New impeller, new thermostat.At idle it seems to be running rather warm. With a non contact thermometer, it reads around 160 to 167 degrees. Checked on the starboard side, on the side of the cylinders and top.
My other thermostat motors usually read in the 140’s.
What do others with this type of 18hp get for idle temps?Also, when watching the spray out of the mid section relief at idle, I can watch it go back and fourth from a light spray, to a heavy flow as the stat opens and closes. It goes repeatedly from open to closed, and steaming hot water comes out when opened. Again, this is at idle, in a barrel, plenty deep in the water. Haven’t tested it on a boat yet.
Wrong temp thermostat perhaps?
Is this cycling normal for this motor?One other question. The stat is in the grommet groove, but which way does the thermostat rubber grommet face? Does the extended part of the grommet face up or down? It will fit both ways. I think I remember putting it on facing down.
September 22, 2016 at 12:55 am #44483My 1959 Evinrude Fastwin 18 runs at between 162 and 168 in the barrel at high idle. It runs a little cooler at WOT on the boat. Seems to run 158-164 after a blast around the lake. Also measured with an infrared non contact thermometer. I think your temp is OK and it sounds like your thermostat is functioning as it should.
I though that was pretty warm when I first got my engine running as well but it does not overheat and it is a great runner. It will run fast or slow for as long as you want it to without issue. I trolled the whole lake for hours and then made a couple hot laps around the 860 acre puddle and the old girl never missed a beat.
-BenOldJohnnyRude on YouTube
September 22, 2016 at 1:25 am #44485You would normally shoot the thermostat pocket for consistent temp readings. That is assuming the motor has a thermostat. You will get the temp the thermostat opens at most closely that way. Shooting other places can lead you to errors as to powerhead temps. I believe the old OMC #378065 stat was 135 degrees, but the new stat it SS to is 143. Not that big of difference. Sierra still makes the brass stat (with slot in the top hat #18-3553, but shows it to be 143). The seal #310058 that fits around the head of the stat fits with the skirt down. Sierra & Mercury also make this same seal. Check ME for part numbers. Hope that helps.
Dan in TN
September 22, 2016 at 3:08 am #44494I’ll have to test mine again, but I know at the top of the head near the thermostat pocket mine was running at about 152 degrees F in the barrel.
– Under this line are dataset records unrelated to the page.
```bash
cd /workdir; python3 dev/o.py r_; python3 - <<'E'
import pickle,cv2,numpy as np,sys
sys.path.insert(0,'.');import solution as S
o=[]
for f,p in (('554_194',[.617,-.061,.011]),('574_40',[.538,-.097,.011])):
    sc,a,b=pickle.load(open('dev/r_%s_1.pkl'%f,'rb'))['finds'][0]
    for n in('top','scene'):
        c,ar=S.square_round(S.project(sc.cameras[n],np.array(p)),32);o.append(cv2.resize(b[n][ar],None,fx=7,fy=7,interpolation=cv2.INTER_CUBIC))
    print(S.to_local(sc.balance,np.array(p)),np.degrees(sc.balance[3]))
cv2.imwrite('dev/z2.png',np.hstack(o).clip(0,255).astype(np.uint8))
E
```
-BenOldJohnnyRude on YouTube
September 22, 2016 at 10:39 am #44507I did check the temp on top, and it was in the 160’s. I don’t remember what it was on the thermostat itself though.
I just find it odd that it runs 15-20 hotter than every one of my other thermostat motors…..and I have a "few" !Now I’m having ignition problems too, so further investigation on the temperature may have to wait. Cylinders cutting out, on and off. 👿
Thanks for the replies.
September 22, 2016 at 10:55 am #44508Is this a new motor for you, or one you have had for a while? I will assume the old impeller was intact when you took it out. What is the condition of the intake screen behind the prop? They can plug up and you will not notice it unless you really look. Sometimes they get painted and partially plugged.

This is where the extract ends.